The Case Against Government Efficiency

Don’t do it better. Do it bigger.

That seems to be the credo of The Association of Towns of the State of New York – the folks who obviously revel in the mockery of “local control” as somehow giving power to the people.

Okay, so those “people” are the ones who are in power at your local town hall – the folks who dole out the patronage jobs along with the SUVs, 52-inch HDTVs, lifetime health and medical benefits (even for the dearly departed) to the commissioners at the Sanitary Districts and their families – but hey, its great work, if you can get it.

But we digress.

Seems that The Association of Towns of the State of New York commissioned a study – prepared by Wendell Cox (any relation to Wally?) – which concludes that local control creates efficiency, saves the taxpayer big bucks, and keeps control of everything from water delivery to garbage collection where it belongs – local (as, in the hands of those who, for the last hundred years, or so, have maintained that stranglehold on your wallet by charging you more for trash collection than you pay for police protection).

Yes, as local as local taxation gets!

In Government Efficiency, The Case for Local Control, Wendell Cox opines, among other points of dubious contention, that “claims that local government consolidation would improve New York’s competitiveness are not supported by the experience.”

Of course not. We’ve rarely, if ever, experienced government consolidation in New York State, let alone in America’s largest township, where the tentacles of government are ever-expanding, reaching those treasured greenbacks wherever you may try to hide them.

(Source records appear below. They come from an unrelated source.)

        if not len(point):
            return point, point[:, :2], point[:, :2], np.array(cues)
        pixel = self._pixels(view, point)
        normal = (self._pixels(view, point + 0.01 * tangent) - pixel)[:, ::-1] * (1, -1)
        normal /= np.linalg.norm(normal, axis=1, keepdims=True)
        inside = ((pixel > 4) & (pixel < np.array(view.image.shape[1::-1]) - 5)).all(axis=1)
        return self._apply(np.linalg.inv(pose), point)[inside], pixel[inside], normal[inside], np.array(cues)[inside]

The problem with The Association of Towns making the argument against consolidation is that it is as specious as it is self-serving. Kind of like the tobacco industry, having commissioned an “independent study” (conducted by the CEO of R.J. Reynolds), concluding not only that cigarette smoking is good for you, but, more than this, that nicotine prevents cancer, and may even be the long-sought after cure.

The Cox Report (and this is not meant as a sexist retort, mind you) concludes with a finding that may well prove true, assuming we ever get to that point – “New York’s system of smaller local governments are principal competitive assets.”

That’s smaller local government, right? Smaller, as in less of it? Smaller, as in less intrusive, fewer special districts, lower property taxes?

Hmmm. If you believe that, here in New York, we have smaller local government, or, even in some oblique sense, are headed in the direction of efficient local government, well then, hold on to your wallets, my friends, ‘cause we’ve got a bridge to nowhere to sell you.